Hayman, a big bearded man with a pistol at his hip, was born in Hollywood, California, moving to Israel only 13 years ago.
But that does not diminish the zeal which he attaches to his belief that he is living on Jewish land - despite UN resolutions saying otherwise - or his views about his Arab neighbours. "We cannot live in the same country as the Arabs. I don't hate them, I don't love them. But we cannot share the same land." Tensions have spiralled upwards in the past 10 days between the Arabs of Nablus - a stronghold of opposition to Israel - and the settlers on the nearby hilltops by a series of atrocities.

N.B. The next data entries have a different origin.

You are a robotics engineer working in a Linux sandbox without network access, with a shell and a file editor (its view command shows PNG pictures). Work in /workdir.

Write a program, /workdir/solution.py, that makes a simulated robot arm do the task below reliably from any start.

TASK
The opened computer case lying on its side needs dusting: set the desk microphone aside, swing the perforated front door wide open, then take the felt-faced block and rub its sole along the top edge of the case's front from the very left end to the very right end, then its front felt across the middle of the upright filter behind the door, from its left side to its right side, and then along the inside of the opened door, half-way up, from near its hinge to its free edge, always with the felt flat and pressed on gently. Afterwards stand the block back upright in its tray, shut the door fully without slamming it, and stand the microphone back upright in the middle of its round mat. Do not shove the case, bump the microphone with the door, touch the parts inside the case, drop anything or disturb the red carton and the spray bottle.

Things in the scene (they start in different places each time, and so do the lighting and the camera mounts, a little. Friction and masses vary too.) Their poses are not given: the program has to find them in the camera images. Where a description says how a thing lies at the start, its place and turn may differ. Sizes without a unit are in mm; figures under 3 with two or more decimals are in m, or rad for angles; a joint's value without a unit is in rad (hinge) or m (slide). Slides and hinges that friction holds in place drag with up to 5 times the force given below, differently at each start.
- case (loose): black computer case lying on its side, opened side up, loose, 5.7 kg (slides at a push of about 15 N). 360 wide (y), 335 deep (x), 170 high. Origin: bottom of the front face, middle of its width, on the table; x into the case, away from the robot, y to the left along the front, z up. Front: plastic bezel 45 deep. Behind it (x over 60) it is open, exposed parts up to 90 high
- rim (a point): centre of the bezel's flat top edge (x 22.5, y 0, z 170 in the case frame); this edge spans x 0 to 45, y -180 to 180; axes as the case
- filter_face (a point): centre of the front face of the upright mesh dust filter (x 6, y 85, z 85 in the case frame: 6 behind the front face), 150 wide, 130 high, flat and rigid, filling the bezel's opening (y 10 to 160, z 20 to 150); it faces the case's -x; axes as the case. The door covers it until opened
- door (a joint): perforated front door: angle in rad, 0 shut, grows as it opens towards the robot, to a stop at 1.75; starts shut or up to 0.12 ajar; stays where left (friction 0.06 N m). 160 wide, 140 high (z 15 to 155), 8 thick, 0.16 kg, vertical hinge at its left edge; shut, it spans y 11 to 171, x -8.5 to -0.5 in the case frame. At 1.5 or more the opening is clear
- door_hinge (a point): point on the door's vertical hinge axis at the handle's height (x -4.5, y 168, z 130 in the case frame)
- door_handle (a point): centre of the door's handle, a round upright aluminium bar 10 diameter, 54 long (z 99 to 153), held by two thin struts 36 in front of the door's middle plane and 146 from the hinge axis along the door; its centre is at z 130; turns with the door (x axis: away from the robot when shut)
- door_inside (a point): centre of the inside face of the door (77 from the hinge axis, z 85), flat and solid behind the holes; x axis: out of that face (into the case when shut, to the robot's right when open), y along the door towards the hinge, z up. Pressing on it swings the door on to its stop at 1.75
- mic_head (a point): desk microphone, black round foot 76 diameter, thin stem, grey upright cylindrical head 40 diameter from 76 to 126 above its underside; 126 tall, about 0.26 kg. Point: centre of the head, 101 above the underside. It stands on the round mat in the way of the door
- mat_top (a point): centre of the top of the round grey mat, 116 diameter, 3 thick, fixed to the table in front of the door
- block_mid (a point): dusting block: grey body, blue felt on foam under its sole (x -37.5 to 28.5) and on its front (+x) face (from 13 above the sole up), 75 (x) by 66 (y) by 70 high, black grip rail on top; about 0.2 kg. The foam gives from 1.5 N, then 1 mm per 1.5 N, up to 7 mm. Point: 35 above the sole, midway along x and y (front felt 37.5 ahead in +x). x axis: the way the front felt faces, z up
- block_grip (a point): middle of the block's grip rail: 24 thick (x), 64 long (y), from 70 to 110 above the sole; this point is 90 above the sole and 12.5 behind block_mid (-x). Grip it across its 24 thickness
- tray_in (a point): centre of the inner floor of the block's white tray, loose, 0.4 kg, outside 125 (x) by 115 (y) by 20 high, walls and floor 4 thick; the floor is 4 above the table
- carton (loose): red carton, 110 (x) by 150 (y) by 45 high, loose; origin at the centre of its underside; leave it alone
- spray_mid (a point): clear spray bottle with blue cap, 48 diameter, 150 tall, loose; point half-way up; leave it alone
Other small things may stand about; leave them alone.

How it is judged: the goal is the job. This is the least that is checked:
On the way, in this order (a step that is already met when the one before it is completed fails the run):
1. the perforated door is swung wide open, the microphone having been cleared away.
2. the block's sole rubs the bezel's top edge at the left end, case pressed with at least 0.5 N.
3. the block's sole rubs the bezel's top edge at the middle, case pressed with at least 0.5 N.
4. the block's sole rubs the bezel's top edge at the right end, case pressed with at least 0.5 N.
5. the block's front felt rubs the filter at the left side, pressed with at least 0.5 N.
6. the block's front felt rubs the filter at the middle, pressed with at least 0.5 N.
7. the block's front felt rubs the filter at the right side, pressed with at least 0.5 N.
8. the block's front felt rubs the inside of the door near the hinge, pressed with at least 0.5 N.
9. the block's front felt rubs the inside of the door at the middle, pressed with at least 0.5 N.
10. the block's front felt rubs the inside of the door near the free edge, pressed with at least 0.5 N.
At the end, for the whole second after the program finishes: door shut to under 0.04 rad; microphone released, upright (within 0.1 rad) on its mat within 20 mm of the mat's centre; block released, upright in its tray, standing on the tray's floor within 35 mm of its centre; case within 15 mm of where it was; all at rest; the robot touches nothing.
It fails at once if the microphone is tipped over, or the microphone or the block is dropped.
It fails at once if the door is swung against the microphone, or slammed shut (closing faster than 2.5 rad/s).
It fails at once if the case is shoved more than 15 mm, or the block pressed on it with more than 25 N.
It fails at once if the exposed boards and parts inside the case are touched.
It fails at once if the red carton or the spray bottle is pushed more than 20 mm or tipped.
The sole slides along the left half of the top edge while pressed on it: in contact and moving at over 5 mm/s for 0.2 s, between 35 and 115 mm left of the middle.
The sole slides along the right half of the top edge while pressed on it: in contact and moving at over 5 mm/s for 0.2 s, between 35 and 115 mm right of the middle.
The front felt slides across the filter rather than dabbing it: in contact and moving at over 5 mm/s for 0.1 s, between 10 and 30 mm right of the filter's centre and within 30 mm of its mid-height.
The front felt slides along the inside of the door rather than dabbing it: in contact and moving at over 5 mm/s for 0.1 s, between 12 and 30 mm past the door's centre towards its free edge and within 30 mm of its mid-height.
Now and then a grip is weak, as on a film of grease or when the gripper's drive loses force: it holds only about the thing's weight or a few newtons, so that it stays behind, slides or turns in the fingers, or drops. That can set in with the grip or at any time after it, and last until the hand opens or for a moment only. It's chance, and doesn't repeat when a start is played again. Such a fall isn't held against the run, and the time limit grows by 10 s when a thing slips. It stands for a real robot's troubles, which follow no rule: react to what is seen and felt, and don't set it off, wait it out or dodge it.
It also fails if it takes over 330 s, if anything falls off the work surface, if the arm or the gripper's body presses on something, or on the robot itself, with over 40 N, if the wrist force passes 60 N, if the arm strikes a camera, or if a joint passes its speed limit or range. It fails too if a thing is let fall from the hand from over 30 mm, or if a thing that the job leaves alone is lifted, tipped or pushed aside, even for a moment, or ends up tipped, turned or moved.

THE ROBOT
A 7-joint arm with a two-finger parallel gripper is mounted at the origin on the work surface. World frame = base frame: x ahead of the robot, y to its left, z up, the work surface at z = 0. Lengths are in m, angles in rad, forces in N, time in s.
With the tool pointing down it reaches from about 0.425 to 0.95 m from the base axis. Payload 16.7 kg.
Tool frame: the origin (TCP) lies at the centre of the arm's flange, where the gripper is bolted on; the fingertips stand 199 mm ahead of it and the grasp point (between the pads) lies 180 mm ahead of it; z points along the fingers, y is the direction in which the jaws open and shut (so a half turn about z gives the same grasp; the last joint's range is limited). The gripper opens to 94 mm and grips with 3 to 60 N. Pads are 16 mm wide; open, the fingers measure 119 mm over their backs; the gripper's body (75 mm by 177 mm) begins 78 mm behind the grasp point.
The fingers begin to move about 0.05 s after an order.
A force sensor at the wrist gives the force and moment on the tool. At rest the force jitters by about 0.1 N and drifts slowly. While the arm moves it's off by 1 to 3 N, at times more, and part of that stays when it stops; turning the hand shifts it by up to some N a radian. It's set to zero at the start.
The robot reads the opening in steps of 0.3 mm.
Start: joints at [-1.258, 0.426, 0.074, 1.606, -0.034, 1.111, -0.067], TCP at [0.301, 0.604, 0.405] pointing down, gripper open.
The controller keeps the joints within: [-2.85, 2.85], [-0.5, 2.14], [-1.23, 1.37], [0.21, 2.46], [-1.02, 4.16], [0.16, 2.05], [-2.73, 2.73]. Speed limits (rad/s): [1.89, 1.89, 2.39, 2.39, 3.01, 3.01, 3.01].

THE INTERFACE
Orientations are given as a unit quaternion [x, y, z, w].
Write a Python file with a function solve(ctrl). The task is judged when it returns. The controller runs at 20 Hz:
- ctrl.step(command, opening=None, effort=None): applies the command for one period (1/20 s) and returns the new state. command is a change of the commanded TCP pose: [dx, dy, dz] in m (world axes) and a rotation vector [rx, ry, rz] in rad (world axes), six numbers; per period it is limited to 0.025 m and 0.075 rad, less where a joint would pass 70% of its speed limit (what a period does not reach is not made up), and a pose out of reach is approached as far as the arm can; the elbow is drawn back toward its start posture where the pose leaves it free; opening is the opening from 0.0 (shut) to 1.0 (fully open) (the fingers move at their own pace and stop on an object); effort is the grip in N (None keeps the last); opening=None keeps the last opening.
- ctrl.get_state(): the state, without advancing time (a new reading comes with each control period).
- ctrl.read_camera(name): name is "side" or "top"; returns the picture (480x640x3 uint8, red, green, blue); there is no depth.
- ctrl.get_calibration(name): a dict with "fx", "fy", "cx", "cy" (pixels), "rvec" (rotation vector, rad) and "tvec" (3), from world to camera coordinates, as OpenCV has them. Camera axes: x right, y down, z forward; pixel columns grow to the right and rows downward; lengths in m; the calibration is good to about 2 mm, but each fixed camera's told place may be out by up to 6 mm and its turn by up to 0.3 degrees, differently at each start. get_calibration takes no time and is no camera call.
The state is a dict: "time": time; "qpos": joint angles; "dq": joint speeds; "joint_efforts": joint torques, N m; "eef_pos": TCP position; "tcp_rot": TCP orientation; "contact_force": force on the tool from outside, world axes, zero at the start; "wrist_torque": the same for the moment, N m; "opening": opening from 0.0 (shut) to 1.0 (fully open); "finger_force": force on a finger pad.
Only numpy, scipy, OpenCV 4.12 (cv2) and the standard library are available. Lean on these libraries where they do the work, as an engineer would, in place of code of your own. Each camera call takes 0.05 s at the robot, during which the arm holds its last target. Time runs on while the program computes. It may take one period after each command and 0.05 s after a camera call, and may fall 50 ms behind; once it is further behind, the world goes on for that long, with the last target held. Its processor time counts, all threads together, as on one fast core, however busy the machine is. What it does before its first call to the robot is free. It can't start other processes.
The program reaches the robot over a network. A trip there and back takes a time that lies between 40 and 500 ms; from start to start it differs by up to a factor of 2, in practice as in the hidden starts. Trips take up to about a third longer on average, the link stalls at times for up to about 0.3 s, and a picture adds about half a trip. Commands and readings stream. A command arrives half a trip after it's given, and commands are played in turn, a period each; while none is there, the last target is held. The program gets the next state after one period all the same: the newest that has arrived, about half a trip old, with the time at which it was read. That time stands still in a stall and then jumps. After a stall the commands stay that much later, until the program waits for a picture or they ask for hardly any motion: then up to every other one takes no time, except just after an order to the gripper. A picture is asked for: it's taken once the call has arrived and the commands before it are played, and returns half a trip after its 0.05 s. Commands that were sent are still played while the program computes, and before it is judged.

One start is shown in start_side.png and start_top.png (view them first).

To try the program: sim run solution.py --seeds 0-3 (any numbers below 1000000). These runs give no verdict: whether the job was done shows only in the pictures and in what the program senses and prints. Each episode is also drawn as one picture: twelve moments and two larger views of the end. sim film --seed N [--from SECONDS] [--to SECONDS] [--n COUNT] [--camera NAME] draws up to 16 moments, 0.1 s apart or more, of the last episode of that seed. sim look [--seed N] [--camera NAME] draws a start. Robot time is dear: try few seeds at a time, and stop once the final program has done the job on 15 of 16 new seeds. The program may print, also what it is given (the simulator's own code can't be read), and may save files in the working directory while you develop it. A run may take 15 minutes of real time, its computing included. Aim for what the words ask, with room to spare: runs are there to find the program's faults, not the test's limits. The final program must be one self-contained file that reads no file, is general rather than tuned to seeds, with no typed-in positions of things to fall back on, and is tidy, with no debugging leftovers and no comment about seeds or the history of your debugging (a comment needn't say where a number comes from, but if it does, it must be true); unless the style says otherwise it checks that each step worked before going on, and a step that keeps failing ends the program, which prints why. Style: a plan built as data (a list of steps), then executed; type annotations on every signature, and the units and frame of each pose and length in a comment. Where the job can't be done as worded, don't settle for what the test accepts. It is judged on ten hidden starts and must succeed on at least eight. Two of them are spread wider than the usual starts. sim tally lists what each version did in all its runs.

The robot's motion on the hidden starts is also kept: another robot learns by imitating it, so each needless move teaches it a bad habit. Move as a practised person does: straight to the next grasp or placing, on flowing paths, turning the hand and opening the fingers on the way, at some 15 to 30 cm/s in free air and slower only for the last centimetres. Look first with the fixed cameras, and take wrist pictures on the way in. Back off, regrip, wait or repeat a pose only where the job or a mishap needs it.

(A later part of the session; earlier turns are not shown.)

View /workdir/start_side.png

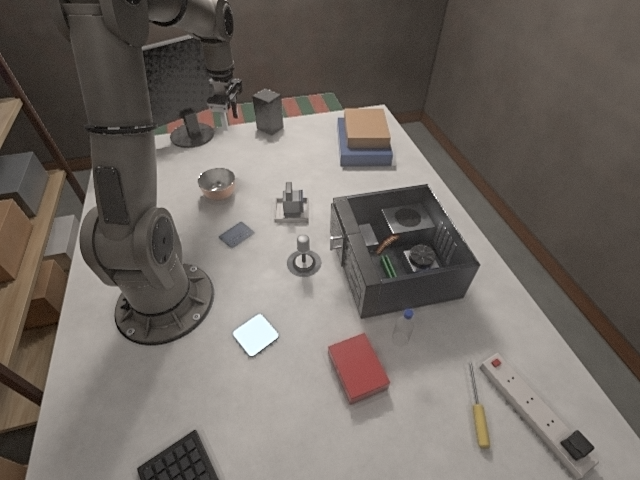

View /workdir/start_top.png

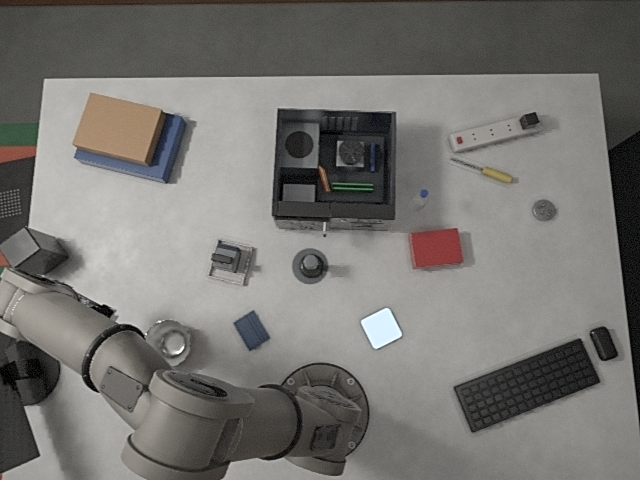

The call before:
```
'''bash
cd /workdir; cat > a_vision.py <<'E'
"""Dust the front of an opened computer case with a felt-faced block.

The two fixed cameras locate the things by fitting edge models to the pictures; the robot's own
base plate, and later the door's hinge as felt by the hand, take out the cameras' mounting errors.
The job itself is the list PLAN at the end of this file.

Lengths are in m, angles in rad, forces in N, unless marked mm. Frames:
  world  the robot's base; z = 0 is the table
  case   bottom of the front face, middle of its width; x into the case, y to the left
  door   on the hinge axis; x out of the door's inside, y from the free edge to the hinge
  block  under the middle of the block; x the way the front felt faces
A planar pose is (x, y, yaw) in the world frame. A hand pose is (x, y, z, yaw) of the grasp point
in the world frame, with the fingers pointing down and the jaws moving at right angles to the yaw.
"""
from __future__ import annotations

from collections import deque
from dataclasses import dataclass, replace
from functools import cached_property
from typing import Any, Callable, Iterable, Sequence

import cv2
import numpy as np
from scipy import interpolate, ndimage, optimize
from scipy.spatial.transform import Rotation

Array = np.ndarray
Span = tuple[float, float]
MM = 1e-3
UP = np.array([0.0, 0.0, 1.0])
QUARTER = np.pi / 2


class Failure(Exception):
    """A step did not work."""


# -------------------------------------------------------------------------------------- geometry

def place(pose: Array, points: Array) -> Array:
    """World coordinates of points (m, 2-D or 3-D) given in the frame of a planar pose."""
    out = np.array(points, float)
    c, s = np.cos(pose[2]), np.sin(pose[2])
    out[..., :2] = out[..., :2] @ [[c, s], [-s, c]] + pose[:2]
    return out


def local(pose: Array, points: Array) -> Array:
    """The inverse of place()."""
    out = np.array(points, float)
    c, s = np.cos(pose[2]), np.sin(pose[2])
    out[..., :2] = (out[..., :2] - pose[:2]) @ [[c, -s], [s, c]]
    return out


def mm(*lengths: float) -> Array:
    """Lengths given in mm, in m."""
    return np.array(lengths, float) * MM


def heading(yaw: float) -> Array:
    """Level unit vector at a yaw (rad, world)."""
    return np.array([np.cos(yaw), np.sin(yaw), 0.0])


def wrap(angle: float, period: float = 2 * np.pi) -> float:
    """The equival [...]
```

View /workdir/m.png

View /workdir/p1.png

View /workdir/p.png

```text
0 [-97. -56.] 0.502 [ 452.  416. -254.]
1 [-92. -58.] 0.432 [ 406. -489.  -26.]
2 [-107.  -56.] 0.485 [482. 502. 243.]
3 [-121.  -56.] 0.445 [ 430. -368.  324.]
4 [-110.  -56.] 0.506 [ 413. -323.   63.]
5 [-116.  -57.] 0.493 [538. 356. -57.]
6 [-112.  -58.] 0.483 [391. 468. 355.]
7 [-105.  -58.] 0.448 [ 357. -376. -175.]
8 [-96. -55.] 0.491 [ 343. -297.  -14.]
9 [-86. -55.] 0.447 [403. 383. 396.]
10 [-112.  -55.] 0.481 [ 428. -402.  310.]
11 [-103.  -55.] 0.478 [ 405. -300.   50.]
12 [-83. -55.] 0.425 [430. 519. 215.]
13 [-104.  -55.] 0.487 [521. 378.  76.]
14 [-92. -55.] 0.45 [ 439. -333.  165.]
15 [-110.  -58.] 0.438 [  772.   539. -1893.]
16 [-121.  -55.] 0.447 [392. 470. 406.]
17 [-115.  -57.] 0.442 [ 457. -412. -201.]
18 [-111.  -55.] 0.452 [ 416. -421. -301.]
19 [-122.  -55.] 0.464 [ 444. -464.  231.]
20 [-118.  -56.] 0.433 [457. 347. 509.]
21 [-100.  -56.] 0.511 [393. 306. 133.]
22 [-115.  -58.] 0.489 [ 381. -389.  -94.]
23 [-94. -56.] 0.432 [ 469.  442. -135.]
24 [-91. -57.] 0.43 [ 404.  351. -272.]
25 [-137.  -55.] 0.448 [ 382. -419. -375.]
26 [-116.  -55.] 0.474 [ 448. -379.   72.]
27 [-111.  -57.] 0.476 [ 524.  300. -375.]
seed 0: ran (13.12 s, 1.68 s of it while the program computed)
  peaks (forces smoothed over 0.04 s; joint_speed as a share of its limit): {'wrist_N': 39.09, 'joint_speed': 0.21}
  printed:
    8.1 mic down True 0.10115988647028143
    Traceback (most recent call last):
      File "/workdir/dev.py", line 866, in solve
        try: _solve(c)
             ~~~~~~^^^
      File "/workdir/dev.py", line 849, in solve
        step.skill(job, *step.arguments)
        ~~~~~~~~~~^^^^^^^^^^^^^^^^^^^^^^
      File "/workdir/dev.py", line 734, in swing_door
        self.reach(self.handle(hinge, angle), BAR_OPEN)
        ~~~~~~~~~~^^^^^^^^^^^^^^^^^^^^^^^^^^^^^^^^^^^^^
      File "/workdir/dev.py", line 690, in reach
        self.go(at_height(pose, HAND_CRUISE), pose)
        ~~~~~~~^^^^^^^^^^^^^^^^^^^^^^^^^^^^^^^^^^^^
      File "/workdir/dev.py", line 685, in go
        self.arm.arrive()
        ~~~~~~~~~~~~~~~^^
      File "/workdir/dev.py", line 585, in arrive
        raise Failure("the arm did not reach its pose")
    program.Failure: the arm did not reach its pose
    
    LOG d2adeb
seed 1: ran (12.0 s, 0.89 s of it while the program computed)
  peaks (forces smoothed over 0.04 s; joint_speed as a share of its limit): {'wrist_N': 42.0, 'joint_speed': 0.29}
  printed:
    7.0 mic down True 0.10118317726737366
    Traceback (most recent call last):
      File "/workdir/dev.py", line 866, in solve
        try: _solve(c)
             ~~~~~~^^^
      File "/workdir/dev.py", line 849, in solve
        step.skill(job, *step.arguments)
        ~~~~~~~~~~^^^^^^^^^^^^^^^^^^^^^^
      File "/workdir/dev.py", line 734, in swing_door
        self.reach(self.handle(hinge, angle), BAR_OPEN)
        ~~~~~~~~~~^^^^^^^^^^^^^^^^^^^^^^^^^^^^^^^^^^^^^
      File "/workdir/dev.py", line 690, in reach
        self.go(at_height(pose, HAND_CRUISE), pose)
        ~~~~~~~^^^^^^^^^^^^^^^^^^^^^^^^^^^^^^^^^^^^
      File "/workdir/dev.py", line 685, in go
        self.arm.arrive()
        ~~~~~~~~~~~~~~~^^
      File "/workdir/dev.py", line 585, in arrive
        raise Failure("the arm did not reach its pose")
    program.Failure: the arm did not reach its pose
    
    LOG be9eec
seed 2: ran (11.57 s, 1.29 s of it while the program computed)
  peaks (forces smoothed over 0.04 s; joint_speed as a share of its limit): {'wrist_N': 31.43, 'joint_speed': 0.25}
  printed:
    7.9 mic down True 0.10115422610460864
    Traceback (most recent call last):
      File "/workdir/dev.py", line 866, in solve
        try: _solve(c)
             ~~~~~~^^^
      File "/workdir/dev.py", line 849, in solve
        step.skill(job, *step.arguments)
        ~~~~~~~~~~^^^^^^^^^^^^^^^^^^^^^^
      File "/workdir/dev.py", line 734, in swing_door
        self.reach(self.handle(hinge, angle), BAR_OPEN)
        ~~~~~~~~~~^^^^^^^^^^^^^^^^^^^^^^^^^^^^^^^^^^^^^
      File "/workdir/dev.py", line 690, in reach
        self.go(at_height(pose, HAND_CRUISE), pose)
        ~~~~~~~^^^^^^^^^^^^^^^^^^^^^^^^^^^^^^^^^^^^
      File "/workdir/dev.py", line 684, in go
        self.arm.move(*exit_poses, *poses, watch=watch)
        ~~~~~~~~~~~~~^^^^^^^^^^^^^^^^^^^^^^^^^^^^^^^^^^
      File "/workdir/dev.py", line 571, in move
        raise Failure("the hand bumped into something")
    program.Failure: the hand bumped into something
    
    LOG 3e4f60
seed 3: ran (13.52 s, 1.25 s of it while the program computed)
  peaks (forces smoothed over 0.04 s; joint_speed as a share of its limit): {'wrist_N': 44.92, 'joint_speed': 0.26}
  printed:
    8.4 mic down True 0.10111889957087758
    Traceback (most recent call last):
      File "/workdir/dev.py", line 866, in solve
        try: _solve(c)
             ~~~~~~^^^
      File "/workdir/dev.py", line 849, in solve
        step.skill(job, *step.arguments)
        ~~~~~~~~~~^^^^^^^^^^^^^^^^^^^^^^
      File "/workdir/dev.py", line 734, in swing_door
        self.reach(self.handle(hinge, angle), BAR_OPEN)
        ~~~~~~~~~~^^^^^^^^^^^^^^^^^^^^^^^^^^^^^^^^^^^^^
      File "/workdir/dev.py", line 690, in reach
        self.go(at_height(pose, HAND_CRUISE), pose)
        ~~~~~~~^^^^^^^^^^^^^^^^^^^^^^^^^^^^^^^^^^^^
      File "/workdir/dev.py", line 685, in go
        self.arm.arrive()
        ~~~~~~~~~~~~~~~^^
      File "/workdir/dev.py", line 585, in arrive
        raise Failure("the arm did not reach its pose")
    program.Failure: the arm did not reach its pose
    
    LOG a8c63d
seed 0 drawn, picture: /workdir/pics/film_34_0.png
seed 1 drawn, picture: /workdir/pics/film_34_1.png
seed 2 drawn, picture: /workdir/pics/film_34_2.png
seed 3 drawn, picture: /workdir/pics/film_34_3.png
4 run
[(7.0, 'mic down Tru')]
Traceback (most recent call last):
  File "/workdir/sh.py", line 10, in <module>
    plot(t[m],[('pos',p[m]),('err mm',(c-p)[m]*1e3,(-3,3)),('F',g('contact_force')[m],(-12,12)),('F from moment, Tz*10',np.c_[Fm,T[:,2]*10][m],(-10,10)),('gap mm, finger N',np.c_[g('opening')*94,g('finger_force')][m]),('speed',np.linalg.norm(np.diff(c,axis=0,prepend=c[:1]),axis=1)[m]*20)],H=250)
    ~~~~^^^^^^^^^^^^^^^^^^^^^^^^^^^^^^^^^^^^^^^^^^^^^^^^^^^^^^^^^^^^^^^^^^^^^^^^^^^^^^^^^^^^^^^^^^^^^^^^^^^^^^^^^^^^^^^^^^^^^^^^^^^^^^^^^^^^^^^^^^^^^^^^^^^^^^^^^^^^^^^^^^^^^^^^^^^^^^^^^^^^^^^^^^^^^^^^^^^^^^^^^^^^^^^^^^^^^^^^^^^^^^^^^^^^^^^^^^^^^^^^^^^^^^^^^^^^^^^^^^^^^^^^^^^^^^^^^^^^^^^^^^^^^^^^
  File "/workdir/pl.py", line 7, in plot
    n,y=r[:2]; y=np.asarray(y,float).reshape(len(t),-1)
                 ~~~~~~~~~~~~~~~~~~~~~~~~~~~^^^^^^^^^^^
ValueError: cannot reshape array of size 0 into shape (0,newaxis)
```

These began after a Palestinian mob desecrated Joseph's Tomb, a shrine revered by religious Jews. On the same day a local settler, Hillel Lieberman, was shot dead and dumped in a cave. Earlier this week, settlers killed a Palestinian - whom Israeli prosecutors say was picking olives - and injured several others.
"We are going in the direction of a big war," said Sarah Gelbard, a London-born settler who lives in Elon Moreh, a settlement of 1500 people overlooking Nablus.
"There is no way we can sign a deal with people who are thirsty for our blood. The Arabs must be made to understand that they must live here on certain conditions, or leave."
There are some 200,000 settlers living in the occupied territories. Over the years, the Israeli Government has spent vast sums of money reinforcing their presence, developing their fortified towns, and building a network of bypass roads skirting Arab areas. They are a civilian occupation force under the permanent protection of the Israeli armed forces.
But the secretarian war in which they play a central part has the capability of pushing the entire region into a longer conflict.